A typical Sunday for me in my twenties was to take a shower, hear mass and spend the rest of the day with my family and friends. I always look forward to Sundays when my mom would cook special meals for us and when surprise visits from relatives or friends take place. But there was one Sunday that I can never forget. A surprise visit that I wish never came.
It was the most cruel Sunday visitor.
I woke up one Sunday morning in October with a headache. Not the throbbing kind that I would usually get when I’m at work or when I would have to beat so many deadlines in one day. It was a dull, steady pain that I couldn’t tell where it’s coming from. The day went by and the headache didn’t go away. When it was time to call it a night, as soon as I laid down the bed, it happened.
I was breathing but it felt like there was no air coming in or out of my lungs. Then my heart started to race and I felt a chill spreading down to my arms and legs. My last conscious effort was spent in getting up from the bed, grabbing my work ID, purse, and heading to my mom’s room to ask for her help. The rest, as they say, was history.
I had an attack, an episode, a moment – whatever they call it.
So, how do I feel when I’m having an episode? Everything that the books say about Panic Disorder— pounding heart, shortness of breath, chest discomfort, light-headedness, nausea, trembling, hot and cold flashes, paresthesia (numbness or tingling sensations) – all of that, checked. While my body deals with these symptoms, fearful thoughts of losing control or “going crazy”, and impending death plays inside my head over and over again like a broken record. “The body’s natural reaction, the fight or flight response, tells you you need to do something because you’re in danger, but I think in our modern world, even when we aren’t in danger, you might get that same reaction like it’s a life or death situation,” says psychologist Amy Morin.
I read that people can have a panic attack once in their lifetime. I say they’re lucky. On bad days, I get several episodes. They come in waves—I start feeling the symptoms all over again just when I’d think I’m about to overcome a concluding attack. It’s crippling. It’s traumatic. It’s something you wouldn’t even wish on your worst enemy.
“When a panic attack arises, having the tools to handle it is the most important thing.” Perpetua Neo, DClinPsy, suggested. It’s all about managing and coping with help, mainly self-help.
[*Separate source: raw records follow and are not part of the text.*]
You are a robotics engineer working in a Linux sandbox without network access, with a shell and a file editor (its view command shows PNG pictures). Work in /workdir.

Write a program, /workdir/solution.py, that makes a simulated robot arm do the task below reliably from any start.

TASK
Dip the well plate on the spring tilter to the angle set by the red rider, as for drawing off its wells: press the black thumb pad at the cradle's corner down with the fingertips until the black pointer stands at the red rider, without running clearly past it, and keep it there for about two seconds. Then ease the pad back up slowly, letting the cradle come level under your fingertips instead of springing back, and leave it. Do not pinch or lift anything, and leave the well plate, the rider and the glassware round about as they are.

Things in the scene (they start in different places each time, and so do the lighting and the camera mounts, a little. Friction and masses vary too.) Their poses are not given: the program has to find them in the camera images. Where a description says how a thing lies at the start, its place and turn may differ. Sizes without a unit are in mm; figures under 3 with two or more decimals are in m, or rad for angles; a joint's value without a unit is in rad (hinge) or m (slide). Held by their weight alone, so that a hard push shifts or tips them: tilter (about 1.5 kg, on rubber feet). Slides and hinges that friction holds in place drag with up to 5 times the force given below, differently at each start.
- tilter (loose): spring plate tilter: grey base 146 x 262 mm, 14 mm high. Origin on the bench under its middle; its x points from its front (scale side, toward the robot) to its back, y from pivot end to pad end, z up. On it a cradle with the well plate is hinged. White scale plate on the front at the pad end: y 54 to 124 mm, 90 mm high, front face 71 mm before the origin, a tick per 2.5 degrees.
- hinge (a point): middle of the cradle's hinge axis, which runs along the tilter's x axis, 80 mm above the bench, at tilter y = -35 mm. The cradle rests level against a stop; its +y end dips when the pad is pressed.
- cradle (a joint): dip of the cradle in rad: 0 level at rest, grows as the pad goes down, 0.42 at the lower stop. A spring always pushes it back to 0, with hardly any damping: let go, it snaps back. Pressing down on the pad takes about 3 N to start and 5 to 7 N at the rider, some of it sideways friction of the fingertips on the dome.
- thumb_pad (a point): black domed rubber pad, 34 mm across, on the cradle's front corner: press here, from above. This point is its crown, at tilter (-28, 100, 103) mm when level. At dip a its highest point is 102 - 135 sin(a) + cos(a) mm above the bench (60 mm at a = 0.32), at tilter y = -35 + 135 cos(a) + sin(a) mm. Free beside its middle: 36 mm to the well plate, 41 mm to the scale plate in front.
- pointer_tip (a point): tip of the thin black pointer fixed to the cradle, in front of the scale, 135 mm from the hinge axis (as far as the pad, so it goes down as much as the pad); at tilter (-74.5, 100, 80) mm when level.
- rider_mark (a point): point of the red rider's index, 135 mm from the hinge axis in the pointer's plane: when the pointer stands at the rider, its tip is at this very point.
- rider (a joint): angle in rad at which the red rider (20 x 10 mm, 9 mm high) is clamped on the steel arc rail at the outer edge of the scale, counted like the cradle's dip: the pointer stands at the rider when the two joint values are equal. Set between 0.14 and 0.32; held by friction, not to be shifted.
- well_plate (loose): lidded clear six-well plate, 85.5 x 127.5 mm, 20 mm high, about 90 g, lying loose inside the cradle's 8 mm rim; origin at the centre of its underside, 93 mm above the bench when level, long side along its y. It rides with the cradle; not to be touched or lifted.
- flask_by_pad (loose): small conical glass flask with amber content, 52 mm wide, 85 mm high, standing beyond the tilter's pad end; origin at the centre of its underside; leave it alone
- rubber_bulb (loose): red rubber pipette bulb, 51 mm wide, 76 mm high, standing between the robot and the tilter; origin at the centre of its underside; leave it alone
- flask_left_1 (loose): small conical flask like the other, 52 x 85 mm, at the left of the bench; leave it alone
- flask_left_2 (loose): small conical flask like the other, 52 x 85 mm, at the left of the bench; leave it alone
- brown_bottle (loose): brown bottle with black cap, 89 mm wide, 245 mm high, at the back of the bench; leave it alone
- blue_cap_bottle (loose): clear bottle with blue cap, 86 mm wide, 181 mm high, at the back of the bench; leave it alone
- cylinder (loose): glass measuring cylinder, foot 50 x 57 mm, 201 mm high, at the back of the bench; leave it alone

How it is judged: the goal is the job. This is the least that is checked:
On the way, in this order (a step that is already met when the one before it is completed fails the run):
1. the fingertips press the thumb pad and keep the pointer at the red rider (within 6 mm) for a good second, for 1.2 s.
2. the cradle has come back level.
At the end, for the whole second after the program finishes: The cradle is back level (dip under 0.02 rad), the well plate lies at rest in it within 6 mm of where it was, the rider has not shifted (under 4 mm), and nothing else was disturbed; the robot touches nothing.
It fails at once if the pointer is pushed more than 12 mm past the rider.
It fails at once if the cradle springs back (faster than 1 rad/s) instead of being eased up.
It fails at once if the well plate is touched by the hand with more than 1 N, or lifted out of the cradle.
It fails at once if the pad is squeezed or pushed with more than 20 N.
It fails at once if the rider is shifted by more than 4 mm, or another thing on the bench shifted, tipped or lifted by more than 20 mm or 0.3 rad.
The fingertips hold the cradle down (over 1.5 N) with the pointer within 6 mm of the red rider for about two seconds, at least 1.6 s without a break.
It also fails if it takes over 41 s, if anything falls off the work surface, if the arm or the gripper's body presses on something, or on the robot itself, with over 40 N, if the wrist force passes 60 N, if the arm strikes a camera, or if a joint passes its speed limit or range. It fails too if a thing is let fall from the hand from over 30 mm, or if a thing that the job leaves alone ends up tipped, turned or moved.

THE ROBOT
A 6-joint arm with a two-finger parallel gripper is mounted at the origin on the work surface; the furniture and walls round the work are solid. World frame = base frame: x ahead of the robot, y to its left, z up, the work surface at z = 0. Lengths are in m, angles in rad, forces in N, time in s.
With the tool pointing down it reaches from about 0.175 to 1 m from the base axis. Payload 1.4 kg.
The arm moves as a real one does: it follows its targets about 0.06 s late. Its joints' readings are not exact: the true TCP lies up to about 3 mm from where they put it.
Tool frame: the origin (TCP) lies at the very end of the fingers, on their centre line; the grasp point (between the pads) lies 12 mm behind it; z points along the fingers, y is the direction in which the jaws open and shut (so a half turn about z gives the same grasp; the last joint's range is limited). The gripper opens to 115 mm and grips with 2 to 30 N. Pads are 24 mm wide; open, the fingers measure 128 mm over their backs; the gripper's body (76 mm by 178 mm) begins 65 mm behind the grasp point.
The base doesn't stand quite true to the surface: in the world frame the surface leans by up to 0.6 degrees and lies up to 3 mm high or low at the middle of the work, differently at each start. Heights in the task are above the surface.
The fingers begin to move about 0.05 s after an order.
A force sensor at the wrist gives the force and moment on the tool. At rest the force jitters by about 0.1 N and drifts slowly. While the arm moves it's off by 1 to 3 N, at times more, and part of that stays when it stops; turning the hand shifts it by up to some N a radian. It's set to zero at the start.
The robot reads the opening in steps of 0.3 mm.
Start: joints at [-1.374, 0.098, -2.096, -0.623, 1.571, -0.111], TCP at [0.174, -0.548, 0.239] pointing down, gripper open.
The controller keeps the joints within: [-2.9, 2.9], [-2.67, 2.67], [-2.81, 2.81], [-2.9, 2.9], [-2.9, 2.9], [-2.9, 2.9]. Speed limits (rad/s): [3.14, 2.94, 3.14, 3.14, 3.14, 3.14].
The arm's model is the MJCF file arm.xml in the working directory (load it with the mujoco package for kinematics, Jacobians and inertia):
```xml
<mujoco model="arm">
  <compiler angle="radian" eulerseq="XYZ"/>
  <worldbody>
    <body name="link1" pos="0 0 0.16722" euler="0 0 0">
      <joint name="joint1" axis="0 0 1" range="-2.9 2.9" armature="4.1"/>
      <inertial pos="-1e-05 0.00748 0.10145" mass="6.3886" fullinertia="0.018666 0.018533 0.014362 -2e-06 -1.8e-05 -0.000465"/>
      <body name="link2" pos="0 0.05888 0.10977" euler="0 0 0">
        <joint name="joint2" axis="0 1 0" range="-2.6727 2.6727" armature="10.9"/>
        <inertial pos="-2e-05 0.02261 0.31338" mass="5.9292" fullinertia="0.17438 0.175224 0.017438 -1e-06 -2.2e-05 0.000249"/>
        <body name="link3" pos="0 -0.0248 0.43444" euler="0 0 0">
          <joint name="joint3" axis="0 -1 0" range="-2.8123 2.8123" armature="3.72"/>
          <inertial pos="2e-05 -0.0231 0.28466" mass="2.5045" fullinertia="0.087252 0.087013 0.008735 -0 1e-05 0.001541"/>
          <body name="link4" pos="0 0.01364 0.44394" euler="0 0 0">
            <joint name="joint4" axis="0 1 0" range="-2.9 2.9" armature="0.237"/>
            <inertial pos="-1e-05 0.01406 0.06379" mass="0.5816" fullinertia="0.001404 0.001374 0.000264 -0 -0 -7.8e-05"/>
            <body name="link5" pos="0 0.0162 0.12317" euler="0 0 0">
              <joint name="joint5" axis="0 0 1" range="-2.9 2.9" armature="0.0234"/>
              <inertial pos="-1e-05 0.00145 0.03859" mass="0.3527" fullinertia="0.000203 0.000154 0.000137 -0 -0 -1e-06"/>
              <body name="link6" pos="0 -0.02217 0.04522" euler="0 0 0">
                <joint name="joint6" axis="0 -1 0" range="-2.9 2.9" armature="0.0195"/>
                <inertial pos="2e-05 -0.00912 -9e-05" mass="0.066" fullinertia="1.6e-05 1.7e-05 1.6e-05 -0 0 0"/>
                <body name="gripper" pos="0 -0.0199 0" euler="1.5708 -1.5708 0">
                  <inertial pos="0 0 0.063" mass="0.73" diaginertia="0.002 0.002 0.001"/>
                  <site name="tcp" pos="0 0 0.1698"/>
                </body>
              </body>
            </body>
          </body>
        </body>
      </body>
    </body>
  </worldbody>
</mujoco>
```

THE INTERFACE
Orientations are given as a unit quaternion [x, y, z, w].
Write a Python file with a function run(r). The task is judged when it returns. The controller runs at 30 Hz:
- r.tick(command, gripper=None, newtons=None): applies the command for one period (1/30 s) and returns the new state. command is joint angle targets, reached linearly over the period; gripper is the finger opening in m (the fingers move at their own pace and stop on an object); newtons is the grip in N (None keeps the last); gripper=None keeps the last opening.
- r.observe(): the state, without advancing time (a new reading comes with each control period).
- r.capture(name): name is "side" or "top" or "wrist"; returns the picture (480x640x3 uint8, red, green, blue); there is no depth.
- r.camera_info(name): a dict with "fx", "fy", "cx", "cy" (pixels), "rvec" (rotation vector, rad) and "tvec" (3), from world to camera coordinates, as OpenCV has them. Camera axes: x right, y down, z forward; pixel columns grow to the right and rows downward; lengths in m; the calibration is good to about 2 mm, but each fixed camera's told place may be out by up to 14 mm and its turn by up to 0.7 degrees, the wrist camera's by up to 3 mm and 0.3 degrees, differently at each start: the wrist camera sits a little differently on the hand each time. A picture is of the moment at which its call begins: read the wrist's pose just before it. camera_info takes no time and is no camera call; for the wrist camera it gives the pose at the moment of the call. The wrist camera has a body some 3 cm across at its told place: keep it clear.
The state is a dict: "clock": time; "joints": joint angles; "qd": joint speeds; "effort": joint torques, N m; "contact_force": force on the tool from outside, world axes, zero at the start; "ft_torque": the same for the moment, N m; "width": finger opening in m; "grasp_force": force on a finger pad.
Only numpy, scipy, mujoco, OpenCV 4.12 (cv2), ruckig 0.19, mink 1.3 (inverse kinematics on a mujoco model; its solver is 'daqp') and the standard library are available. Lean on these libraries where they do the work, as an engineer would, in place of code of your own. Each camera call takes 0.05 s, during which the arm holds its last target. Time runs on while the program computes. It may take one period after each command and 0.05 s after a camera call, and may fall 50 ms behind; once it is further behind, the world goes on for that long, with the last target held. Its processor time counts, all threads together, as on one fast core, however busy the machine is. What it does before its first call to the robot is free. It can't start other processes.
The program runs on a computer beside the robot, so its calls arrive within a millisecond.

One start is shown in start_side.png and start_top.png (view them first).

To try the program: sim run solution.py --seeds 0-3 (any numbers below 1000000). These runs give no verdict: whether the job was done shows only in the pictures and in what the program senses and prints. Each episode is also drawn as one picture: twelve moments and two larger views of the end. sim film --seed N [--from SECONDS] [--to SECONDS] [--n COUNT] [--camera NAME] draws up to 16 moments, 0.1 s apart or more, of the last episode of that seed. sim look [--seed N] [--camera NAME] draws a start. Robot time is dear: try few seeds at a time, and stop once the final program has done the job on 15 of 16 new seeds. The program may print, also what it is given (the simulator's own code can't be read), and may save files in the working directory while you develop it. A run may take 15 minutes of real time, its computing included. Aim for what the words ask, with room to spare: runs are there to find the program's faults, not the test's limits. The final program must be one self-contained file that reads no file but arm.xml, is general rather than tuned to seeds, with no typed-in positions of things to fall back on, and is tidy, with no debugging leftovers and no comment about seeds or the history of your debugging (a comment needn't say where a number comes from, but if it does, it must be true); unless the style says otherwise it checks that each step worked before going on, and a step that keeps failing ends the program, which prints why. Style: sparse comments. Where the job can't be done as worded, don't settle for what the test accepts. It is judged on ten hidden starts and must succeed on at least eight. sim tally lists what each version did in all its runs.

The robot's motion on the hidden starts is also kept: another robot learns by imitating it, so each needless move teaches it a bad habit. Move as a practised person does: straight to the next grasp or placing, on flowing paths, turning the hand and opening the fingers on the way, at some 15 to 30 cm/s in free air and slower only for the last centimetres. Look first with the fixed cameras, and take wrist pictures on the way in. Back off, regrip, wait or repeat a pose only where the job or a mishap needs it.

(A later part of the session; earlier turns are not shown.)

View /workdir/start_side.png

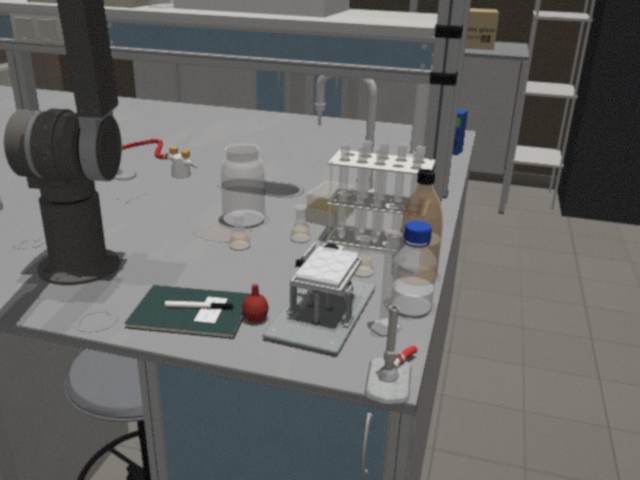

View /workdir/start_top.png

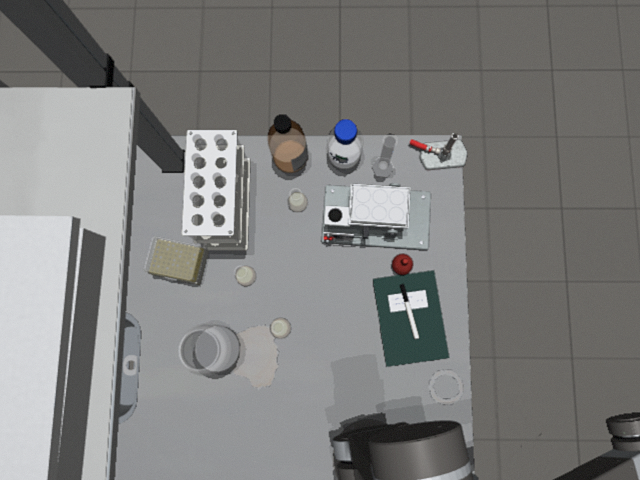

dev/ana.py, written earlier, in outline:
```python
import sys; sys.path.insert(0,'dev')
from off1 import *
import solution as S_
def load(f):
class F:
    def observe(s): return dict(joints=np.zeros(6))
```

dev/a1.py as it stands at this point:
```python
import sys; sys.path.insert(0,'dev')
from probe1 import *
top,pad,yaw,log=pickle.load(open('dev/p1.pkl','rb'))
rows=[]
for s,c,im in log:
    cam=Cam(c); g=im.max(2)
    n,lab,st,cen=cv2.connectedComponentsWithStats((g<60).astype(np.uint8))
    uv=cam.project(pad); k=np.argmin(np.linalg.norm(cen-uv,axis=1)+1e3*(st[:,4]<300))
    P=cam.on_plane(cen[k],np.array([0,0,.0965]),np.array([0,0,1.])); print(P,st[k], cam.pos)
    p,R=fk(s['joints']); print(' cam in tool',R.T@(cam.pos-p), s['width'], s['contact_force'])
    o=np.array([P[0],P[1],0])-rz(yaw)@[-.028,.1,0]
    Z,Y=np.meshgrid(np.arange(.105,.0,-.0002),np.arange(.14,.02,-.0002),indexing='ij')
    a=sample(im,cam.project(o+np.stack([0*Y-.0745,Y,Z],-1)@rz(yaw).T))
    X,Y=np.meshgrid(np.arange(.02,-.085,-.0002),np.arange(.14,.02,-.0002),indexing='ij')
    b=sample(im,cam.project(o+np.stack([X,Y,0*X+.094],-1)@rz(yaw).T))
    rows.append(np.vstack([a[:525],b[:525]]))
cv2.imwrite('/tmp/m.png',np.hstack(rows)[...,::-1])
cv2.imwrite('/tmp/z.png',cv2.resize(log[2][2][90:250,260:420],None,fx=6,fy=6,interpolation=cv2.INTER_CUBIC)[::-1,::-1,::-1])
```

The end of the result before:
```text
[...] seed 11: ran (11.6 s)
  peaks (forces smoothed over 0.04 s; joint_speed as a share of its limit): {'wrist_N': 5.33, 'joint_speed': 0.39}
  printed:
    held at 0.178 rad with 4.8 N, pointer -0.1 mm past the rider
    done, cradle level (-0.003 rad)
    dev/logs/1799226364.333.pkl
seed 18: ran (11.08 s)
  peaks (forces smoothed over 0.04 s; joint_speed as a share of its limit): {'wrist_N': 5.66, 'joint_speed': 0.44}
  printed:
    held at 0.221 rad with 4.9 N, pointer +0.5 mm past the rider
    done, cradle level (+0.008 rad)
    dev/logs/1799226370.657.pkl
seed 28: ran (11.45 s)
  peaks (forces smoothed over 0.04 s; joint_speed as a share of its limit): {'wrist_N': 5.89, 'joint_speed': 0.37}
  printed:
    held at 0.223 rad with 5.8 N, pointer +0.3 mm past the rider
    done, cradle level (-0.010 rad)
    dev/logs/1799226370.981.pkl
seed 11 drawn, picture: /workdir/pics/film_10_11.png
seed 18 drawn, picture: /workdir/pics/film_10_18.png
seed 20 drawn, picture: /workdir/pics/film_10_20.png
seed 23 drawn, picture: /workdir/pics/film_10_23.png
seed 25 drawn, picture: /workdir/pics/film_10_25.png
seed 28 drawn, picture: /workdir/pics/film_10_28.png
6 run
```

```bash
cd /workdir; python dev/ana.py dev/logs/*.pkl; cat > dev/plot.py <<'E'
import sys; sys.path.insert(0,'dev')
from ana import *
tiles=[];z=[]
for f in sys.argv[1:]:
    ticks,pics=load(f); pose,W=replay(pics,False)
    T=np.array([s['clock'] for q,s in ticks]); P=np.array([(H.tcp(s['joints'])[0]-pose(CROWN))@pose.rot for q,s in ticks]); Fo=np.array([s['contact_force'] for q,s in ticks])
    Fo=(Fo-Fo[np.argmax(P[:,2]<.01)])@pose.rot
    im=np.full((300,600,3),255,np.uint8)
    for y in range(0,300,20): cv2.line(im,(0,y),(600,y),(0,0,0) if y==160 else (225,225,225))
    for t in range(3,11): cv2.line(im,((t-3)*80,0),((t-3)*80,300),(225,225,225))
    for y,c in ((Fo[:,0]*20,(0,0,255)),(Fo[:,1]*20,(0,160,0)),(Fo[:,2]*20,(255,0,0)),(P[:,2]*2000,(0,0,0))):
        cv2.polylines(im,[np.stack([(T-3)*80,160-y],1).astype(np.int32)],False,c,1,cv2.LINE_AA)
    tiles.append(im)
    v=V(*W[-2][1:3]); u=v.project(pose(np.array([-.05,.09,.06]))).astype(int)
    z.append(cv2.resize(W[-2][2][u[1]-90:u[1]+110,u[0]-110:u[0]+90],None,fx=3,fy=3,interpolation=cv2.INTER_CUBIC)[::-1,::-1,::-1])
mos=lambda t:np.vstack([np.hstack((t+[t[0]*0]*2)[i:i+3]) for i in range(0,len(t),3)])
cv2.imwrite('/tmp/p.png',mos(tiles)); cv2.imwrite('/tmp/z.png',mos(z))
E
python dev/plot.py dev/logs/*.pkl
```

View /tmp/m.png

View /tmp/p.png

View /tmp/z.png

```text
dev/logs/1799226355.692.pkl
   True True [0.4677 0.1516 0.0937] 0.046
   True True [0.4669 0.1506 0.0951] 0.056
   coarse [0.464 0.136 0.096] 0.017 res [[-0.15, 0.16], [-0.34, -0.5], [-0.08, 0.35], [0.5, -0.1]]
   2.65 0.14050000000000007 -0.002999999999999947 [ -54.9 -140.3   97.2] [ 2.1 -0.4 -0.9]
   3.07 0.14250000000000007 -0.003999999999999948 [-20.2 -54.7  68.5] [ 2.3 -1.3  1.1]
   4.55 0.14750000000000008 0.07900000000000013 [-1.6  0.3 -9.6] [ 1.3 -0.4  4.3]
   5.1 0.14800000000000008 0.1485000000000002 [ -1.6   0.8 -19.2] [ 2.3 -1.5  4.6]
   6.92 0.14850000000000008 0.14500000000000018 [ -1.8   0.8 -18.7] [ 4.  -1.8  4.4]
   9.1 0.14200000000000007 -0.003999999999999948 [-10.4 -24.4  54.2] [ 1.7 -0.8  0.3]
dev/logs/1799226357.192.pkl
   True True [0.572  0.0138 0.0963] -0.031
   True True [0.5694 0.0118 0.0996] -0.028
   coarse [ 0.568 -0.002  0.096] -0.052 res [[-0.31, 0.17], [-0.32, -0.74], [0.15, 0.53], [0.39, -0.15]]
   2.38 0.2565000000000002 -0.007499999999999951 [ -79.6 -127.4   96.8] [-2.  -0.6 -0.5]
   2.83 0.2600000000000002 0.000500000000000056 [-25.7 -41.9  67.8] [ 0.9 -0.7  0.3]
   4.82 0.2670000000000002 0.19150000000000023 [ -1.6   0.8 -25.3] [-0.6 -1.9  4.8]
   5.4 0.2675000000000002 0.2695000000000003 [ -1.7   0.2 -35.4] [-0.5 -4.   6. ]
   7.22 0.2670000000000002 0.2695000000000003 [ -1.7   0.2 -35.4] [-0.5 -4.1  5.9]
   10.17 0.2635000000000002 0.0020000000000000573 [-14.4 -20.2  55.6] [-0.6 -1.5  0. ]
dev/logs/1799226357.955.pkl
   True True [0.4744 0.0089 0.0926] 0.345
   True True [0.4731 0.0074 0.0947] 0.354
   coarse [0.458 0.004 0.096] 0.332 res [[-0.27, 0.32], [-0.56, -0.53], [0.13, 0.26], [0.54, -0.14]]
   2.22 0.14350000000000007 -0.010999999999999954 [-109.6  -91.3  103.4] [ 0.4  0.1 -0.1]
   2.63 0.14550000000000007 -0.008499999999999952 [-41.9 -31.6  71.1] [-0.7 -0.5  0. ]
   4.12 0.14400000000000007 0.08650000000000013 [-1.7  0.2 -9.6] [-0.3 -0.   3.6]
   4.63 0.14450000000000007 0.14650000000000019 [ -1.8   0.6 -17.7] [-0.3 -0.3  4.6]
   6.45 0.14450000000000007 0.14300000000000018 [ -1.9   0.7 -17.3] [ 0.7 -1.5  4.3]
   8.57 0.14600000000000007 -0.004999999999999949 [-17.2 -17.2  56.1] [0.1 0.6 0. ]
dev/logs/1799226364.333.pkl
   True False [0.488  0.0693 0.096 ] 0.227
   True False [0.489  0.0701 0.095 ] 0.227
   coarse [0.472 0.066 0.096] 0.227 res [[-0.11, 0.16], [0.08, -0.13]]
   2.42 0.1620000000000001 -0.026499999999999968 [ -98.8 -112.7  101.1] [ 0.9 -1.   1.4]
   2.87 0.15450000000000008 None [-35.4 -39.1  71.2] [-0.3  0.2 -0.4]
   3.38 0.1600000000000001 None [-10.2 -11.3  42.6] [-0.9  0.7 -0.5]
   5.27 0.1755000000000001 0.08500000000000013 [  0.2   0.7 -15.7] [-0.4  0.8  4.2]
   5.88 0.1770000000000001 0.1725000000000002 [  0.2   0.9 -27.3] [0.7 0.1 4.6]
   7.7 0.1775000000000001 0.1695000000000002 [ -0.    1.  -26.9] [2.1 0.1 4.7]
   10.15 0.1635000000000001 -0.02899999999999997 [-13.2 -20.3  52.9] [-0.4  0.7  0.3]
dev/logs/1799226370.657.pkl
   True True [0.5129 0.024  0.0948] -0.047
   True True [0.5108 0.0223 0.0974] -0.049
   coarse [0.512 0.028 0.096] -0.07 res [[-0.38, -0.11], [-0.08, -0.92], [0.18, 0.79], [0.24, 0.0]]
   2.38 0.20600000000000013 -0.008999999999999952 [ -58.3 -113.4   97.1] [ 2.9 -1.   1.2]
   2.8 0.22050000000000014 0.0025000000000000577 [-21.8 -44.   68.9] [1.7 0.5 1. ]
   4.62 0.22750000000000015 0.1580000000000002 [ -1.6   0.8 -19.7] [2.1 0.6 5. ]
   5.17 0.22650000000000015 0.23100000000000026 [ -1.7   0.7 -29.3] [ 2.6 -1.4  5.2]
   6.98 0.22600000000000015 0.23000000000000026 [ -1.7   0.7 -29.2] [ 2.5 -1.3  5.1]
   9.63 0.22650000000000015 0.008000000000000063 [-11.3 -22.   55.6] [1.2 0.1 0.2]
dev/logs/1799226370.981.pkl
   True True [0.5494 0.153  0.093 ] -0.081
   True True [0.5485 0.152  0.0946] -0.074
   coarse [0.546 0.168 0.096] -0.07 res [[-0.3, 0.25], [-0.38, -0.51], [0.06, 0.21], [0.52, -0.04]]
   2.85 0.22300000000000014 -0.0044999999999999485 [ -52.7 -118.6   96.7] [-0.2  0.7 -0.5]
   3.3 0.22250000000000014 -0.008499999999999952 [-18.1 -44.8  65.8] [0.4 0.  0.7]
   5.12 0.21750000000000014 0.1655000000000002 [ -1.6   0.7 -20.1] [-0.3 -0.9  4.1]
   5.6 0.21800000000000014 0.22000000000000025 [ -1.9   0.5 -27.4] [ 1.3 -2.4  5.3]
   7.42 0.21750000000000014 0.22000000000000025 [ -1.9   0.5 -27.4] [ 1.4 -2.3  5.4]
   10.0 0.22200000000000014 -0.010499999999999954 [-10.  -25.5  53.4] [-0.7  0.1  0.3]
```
I’ve managed to lead a close-to-normal life with the help of medicines and therapy. My family, though they’re always around, I can see from their faces the cluelessness to what I am going through. I can see how helpless they are when I am suffering from an episode. Then I noticed how alone I was with this condition. I put my best effort to conform to the norms, but when panic sets in, triggered or random, there is no one else who can help me but me. And as I age, the condition becomes more horrible – more pronounced symptoms and less resiliency to the condition.
This is what I realized.
If there is one thing I wanted to share, it’s the fact that loving myself became a mixture of good and not-so-good changes. I started to listen to my needs more than anyone else’s. I learned to put myself first before others – something that I would never do had I been a normal person, knowing that I love giving. I set expectations bearing in mind that I MUST reach them while I also deal with my panic disorder. It may not be reasonable for the people around me, but I didn’t set these for them. It’s for me and my self-worth that was badly hit when I became “less functional”. I don’t force myself to make others happy at the expense of my mental health. I do things my way when I have to.
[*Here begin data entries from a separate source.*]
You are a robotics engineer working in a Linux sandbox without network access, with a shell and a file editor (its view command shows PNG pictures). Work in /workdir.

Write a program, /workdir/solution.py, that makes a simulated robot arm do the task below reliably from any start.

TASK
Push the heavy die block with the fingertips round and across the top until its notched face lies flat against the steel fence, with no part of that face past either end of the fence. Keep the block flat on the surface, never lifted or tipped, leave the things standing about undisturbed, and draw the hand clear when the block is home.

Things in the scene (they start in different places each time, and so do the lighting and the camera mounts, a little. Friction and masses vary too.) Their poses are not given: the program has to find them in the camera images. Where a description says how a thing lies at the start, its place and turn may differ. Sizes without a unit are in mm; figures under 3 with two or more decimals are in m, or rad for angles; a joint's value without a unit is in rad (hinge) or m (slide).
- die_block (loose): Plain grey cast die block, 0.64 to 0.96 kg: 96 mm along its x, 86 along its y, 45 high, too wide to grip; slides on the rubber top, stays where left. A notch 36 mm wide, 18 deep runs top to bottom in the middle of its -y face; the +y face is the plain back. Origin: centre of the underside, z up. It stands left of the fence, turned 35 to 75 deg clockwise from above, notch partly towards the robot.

This is how I really feel.
I die every time I get a panic episode, but I don’t want to die because that would be a defeat on my part. So I find ways to live over and over again. I don’t expect everybody to understand why I am what I am. At the end of the day, it’s these changes that have put me in a better place.
“Panic attacks cause people to become fearful of future panic attacks, this is known as the Fear of Fear.” Russell Hunter, Psy.D., LCP says.